Last day of military maneuvers around Taiwan

China wrapped up its biggest-ever military maneuvers around Taiwan on Sunday, an angry reaction to the visit to the island by US House Speaker Nancy Pelosi, which sent relations between Beijing and Washington plummeting. For years.

Number three in the US power hierarchy, Ms Pelosi sparked Chinese fury with her visit on Tuesday and Wednesday, the largest by a US lawmaker to Taiwan in 25 years. Beijing, which considers this territory as one of its provinces, reacted by suspending a series of Sino-American discussions and cooperation, in particular on climate change and defense.

The Chinese military has also begun the most impressive military exercises around Taiwan in its history, sending fighter jets, warships and ballistic missiles in what analysts consider a mock blockade and invasion of the island.

On Sunday, it carried out “joint practical exercises at sea and in the airspace surrounding the island of Taiwan, as planned”, said its Eastern Command, which oversees China’s eastern maritime space – and therefore Taiwan. .

These were aimed at “testing joint firepower in the field and long-range air strike capabilities”, he added.

New exercises

These vast maneuvers were to be completed by midday, but neither Beijing nor Taipei have confirmed that they are over. China also plans to carry out new “live-fire” exercises until August 15 in the Yellow Sea, which separates China from the Korean peninsula.

The Taiwanese Ministry of Defense confirmed that China had deployed “planes, ships and drones” around the strait, “to simulate attacks against the main island of Taiwan and against boats in our waters”.

The ministry counted 66 planes and 14 ships operating in the strait that separates mainland China from Taiwan, 22 of which crossed the median line, which bisects this maritime space.

Drawn unilaterally by the United States during the Cold War, this line has never been recognized by Beijing.

China also sent a drone over the Taiwanese island of Kinmen, located about ten kilometers from the Chinese city of Xiamen, forcing the Taiwanese army to fire flares, according to local authorities.

Taiwan’s transport ministry said that as of noon, six of the seven “temporary danger zones” that China had asked airlines to avoid had returned to normal, a sign that the exercises were coming to an end.

“The flights and navigations concerned can gradually resume,” he said.

The seventh zone, in waters east of Taiwan, will remain to be bypassed until Monday at 10:00 a.m. local time, according to the same source.

On the Chinese side, the Ministry of Defense did not respond to a request for confirmation of the end of the maneuvers.

To prove how close it had come to the Taiwanese coast, the Chinese military on Saturday released a photo it said it took from one of its warships, showing a Taiwanese navy building a few hundreds of meters only.

This shot may be the closest to the Taiwanese coastline ever taken by mainland Chinese forces.

The Chinese military has also made public the video of one of its fighter pilots showing, from its cockpit in full flight, the coast and the mountains of Taiwan.

According to Chinese state television CCTV, missiles flew over Taiwan this week during maneuvers around the island – which would be a first.

On the Taiwanese side, Prime Minister Su Tseng-chang said on Sunday that China was “using military action in a barbaric way” to disrupt peace in the Taiwan Strait.

“We call on the Chinese government not to brandish its military force, not to show its muscles everywhere to endanger the peace of the region,” he told reporters.

The Taiwanese Ministry of Foreign Affairs considered that the maneuvers threatened “the region and even the world”.

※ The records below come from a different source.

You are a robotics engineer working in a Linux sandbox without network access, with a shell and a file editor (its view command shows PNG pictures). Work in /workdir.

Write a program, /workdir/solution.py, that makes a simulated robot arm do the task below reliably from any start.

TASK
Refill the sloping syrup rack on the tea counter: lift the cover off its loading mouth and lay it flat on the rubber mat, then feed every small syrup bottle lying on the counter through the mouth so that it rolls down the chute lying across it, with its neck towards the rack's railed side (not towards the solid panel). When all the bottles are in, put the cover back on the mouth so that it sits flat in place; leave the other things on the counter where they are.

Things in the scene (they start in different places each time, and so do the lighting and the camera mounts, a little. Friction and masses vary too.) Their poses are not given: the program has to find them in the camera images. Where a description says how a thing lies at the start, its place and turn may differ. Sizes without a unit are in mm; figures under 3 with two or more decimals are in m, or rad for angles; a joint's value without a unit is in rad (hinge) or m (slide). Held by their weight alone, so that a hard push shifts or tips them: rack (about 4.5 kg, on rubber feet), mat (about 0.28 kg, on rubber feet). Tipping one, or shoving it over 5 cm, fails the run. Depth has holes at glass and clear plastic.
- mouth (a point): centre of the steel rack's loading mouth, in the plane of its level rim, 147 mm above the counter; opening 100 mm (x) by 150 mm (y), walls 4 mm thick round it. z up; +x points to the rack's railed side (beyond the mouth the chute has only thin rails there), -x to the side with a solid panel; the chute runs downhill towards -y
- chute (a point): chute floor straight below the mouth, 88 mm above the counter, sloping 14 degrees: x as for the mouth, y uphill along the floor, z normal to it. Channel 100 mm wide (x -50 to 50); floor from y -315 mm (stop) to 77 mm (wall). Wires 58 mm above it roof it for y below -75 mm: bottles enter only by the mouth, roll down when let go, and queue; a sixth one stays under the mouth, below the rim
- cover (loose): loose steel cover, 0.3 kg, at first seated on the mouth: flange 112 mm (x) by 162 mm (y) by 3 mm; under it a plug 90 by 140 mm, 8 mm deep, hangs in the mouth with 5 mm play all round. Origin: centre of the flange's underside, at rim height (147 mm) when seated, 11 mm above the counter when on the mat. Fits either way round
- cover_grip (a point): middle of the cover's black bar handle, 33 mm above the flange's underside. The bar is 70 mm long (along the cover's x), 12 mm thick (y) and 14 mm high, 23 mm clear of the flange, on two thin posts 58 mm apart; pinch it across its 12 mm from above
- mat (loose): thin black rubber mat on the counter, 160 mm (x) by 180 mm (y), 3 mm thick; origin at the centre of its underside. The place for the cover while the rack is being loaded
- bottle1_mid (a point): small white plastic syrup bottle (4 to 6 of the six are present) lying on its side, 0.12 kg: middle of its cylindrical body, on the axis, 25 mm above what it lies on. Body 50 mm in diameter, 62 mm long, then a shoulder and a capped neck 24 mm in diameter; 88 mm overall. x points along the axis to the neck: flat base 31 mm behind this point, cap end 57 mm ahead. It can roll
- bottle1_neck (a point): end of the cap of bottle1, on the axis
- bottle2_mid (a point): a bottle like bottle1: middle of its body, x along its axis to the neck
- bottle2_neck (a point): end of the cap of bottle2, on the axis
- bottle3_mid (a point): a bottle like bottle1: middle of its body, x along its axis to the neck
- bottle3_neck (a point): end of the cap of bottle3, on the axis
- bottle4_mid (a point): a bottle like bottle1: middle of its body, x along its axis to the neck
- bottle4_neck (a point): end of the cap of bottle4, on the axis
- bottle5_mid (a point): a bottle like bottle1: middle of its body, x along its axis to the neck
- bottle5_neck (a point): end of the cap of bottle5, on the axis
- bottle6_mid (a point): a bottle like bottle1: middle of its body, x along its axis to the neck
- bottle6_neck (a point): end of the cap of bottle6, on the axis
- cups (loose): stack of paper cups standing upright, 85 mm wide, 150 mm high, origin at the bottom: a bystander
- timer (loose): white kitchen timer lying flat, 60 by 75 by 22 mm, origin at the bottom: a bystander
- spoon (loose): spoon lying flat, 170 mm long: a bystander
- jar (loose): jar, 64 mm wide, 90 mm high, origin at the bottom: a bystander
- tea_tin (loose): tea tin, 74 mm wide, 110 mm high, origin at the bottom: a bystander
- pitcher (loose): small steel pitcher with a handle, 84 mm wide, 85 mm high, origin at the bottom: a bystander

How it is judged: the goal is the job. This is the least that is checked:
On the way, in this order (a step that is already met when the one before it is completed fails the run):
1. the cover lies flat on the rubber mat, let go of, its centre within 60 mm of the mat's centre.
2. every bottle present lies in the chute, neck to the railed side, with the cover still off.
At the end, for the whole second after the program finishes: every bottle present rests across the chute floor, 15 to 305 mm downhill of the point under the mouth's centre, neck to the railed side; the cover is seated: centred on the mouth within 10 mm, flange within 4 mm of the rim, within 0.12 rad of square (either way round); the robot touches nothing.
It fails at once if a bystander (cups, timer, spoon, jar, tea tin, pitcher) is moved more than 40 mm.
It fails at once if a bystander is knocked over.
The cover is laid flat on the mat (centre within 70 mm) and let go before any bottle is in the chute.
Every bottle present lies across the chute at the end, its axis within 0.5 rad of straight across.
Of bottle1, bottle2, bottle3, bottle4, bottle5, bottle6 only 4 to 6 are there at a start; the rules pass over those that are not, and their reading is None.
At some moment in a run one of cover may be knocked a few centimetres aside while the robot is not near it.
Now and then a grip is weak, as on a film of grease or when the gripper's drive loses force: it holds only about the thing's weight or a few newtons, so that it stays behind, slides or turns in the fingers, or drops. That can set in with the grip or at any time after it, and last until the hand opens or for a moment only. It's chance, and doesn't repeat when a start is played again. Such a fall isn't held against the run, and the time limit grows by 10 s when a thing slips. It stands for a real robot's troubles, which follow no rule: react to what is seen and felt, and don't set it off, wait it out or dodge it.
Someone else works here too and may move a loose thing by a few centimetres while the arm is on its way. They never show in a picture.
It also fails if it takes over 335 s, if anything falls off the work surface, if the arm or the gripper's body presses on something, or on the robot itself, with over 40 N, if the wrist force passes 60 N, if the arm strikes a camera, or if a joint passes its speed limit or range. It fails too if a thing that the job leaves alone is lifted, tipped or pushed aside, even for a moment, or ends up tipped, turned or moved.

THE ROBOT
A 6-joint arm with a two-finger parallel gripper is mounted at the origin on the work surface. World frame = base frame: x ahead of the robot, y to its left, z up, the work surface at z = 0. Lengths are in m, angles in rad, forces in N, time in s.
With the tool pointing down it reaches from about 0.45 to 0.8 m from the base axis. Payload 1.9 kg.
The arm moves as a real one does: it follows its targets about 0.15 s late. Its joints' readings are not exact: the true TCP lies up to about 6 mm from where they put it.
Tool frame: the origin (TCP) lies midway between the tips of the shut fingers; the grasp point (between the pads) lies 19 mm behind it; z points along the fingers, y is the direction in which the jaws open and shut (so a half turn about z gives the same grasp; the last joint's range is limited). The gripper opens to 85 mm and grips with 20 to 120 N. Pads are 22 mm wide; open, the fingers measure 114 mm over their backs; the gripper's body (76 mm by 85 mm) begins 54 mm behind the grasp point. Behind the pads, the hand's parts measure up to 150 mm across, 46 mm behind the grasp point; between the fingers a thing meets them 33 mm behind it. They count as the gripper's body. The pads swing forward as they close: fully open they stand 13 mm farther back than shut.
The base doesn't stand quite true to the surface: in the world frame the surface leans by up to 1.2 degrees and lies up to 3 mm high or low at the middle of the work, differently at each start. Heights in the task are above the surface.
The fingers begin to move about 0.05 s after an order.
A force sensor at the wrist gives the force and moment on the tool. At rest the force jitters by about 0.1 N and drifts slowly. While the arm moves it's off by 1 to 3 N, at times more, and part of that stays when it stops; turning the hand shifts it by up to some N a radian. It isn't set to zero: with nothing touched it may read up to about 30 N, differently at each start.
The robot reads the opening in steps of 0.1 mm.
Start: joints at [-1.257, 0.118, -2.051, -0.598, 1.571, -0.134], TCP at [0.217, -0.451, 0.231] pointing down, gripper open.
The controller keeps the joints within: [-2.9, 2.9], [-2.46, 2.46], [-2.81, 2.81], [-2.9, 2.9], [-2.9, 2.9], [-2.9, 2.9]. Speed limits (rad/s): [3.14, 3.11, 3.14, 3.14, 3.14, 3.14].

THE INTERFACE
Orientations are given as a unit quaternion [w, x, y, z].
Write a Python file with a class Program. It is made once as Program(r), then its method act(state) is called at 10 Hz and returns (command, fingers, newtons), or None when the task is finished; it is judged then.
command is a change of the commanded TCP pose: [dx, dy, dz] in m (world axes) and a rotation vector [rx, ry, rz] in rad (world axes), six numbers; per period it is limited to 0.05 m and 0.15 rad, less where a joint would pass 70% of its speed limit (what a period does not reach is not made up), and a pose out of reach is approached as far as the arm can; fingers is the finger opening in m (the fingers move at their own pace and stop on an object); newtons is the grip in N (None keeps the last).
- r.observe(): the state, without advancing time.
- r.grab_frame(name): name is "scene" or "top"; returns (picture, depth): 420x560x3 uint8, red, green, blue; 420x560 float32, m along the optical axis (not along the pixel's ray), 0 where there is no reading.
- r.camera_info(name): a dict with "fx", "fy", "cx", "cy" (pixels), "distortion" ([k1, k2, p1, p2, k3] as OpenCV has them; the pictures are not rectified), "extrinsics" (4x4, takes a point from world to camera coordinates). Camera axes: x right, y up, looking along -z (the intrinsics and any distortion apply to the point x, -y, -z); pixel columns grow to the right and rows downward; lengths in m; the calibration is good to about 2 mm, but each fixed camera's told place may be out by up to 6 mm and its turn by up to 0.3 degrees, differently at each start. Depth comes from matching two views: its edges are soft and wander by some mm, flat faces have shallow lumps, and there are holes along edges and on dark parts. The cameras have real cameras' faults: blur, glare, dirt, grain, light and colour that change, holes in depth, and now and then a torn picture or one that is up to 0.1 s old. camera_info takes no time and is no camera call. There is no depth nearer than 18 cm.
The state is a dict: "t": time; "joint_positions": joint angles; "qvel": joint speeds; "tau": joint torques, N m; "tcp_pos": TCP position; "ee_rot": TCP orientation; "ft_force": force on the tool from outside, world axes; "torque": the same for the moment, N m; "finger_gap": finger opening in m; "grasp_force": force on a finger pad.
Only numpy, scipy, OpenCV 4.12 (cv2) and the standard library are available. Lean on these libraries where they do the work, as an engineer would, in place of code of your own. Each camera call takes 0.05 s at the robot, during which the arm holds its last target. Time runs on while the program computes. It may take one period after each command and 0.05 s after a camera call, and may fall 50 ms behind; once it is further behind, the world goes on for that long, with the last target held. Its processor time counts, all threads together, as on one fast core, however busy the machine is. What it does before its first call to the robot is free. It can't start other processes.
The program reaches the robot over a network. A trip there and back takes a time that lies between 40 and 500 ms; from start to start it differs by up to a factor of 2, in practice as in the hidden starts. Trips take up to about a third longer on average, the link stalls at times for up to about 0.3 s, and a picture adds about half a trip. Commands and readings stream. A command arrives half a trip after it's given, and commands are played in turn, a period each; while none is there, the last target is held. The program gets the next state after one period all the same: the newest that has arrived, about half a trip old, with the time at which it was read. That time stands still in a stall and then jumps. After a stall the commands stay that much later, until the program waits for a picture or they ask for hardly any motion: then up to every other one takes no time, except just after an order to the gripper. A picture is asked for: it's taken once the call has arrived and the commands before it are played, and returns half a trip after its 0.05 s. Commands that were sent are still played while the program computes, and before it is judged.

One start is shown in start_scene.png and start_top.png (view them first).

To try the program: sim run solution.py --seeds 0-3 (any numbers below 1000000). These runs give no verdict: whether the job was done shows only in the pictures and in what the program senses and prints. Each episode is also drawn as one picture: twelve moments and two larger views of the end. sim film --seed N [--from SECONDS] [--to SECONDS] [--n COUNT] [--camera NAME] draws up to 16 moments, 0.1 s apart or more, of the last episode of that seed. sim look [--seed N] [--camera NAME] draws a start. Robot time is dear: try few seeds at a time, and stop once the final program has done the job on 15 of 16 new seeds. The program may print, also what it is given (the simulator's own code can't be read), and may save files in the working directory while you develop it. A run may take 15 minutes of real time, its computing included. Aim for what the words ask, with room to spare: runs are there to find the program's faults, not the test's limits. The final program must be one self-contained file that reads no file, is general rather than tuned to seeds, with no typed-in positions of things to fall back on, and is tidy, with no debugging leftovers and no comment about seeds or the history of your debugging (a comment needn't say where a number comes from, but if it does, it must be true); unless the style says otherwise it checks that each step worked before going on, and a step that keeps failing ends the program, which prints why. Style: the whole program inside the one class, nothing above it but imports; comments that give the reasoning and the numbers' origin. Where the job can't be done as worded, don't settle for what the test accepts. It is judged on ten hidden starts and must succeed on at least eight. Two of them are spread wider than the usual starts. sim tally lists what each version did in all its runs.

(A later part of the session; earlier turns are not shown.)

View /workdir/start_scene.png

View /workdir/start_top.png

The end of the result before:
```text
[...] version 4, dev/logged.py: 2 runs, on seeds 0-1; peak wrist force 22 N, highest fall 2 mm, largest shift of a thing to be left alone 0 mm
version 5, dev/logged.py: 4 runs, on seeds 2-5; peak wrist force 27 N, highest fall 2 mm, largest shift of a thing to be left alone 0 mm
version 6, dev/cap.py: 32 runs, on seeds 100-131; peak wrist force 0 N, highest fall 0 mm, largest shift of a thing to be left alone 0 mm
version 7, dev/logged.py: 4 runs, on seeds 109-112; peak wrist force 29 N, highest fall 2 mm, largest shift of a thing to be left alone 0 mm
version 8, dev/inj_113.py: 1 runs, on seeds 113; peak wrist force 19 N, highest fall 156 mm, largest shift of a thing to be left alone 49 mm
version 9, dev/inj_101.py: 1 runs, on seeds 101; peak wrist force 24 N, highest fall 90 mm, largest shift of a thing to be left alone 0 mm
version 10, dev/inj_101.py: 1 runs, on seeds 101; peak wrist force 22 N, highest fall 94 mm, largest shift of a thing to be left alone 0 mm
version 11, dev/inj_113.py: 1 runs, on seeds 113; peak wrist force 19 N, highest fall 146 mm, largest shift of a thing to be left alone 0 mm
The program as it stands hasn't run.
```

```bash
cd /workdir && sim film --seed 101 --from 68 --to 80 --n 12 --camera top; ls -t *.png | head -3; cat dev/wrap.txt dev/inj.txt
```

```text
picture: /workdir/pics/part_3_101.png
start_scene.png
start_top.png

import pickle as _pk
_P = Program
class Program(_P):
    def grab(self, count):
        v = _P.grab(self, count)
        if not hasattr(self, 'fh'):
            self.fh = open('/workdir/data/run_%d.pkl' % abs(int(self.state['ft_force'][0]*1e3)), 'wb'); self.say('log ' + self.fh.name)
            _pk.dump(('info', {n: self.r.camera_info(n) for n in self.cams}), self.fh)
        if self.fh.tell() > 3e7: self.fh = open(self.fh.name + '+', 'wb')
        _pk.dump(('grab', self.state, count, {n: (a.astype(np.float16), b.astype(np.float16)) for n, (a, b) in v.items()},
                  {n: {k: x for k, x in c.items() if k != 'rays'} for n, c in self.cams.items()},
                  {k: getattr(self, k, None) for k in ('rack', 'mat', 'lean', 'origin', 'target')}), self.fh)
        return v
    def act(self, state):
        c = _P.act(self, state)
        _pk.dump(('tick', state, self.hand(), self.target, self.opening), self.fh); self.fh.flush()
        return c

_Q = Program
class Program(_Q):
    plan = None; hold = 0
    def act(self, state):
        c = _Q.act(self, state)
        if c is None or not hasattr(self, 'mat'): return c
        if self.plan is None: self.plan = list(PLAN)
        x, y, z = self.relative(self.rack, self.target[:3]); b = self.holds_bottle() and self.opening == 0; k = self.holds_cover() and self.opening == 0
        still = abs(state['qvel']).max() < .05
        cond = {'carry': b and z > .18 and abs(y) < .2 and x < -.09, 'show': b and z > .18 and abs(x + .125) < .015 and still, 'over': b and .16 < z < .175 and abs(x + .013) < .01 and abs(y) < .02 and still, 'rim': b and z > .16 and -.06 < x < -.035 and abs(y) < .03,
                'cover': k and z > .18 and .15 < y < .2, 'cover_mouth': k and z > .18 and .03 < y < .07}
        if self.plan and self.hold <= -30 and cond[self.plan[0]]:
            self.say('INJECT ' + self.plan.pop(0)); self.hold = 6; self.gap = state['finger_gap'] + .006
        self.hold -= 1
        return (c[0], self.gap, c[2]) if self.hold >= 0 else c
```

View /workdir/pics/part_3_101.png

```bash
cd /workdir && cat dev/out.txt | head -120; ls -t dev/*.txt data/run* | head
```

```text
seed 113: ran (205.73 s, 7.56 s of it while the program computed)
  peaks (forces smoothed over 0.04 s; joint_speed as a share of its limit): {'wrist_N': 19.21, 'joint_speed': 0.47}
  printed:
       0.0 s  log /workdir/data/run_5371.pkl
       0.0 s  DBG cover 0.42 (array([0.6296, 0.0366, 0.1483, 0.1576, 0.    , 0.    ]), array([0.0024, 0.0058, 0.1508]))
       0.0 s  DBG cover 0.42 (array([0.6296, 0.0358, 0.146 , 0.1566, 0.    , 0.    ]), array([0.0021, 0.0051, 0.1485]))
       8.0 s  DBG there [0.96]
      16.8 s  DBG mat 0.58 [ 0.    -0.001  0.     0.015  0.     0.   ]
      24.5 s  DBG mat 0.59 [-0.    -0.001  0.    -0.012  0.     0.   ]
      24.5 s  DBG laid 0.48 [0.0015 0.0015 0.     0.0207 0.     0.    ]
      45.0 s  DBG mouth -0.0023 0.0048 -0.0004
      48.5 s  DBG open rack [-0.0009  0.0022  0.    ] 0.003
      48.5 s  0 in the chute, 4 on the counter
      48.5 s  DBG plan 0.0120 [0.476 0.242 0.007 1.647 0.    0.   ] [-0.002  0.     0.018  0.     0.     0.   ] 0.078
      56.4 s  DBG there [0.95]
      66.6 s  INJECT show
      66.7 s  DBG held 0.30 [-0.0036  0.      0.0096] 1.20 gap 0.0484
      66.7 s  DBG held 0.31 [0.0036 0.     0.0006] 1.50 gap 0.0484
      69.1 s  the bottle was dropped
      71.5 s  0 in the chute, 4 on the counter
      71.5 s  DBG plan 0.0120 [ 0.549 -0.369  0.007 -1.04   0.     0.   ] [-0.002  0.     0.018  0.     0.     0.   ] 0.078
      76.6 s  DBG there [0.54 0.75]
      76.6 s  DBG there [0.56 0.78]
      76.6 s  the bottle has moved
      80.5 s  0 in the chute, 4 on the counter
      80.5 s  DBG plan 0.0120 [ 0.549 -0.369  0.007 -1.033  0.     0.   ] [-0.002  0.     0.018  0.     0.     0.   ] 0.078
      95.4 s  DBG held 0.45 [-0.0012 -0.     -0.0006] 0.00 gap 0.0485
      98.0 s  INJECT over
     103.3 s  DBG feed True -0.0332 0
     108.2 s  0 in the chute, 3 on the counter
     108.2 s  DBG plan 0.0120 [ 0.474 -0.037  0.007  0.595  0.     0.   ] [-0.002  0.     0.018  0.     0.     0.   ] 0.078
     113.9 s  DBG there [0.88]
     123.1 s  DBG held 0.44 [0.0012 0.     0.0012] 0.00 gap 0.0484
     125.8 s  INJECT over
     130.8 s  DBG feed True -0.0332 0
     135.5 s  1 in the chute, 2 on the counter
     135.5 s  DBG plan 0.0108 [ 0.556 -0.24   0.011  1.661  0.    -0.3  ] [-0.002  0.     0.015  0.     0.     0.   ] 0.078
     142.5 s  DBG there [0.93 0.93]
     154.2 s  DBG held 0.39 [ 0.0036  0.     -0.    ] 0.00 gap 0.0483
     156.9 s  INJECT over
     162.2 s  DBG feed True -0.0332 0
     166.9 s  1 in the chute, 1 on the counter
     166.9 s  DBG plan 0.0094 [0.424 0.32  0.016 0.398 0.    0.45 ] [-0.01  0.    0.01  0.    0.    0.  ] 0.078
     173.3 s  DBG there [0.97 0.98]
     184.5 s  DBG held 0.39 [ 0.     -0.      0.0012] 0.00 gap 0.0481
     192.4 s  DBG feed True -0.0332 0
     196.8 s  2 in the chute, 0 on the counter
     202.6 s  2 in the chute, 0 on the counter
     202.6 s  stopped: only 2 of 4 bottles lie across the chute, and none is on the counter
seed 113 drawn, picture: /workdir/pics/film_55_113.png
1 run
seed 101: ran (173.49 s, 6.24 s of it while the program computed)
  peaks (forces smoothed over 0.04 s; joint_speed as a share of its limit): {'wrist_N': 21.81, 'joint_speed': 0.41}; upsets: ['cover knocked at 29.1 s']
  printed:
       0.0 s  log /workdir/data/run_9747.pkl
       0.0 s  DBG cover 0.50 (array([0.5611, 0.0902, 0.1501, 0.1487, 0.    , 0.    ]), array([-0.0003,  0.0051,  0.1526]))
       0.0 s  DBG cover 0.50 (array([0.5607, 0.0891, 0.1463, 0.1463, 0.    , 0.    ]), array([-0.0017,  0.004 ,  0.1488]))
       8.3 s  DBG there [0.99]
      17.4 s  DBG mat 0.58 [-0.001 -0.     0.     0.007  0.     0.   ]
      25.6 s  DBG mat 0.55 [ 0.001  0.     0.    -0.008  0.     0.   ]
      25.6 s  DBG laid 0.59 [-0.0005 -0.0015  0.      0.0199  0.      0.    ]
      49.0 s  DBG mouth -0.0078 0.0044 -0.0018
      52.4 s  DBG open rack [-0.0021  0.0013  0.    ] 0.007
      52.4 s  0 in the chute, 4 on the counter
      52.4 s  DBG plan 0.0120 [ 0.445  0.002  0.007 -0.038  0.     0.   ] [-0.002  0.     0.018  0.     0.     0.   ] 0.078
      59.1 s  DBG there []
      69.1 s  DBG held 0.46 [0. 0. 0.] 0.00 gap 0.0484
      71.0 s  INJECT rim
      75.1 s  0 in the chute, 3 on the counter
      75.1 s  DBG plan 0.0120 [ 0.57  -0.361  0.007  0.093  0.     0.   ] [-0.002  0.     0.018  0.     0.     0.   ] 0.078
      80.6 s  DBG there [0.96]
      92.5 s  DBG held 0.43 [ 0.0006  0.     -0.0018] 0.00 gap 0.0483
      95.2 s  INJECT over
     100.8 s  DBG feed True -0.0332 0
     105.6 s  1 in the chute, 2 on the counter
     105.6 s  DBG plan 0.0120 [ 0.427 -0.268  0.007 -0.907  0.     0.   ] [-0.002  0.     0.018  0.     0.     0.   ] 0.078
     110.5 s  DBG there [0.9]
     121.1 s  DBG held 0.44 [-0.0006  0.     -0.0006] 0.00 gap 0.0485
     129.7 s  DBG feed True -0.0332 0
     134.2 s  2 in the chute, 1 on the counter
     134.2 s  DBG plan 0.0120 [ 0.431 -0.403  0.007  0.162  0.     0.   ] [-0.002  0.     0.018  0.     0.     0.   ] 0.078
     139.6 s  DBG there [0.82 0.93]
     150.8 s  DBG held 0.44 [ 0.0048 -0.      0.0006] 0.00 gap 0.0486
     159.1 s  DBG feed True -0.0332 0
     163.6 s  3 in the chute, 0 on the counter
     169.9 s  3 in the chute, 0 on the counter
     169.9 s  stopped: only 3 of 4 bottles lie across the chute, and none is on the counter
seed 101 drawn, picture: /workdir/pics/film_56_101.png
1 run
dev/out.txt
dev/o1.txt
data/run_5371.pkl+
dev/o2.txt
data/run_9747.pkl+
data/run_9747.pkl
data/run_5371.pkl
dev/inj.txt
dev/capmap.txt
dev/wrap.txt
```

Separately, an anonymous editorial published by CCTV on Sunday suggested that further “regular” drills would be held on the eastern side of the median line.

Warning

Several experts explained to AFP that these maneuvers served as a warning: the Chinese army now seems able to set up a total blockade of the island and prevent American forces from coming to its aid.

“In some areas, its capabilities may even exceed those of the United States,” notes Grant Newsham, a former US Navy officer and researcher at the Japan Forum for Strategic Studies.

If “the Americans and the Japanese do not intervene, things will be very difficult for Taiwan,” he said.

The scale of the maneuvers and Beijing’s decision to withdraw from crucial bilateral climate and defense dialogues have triggered a shower of condemnation from the United States and its allies.

US Secretary of State Antony Blinken denounced Saturday in Manila the “total disproportion” of the Chinese reaction.

China should not ‘hostage’ talks on issues such as climate change because it ‘doesn’t punish the United States, but the whole world’, he added.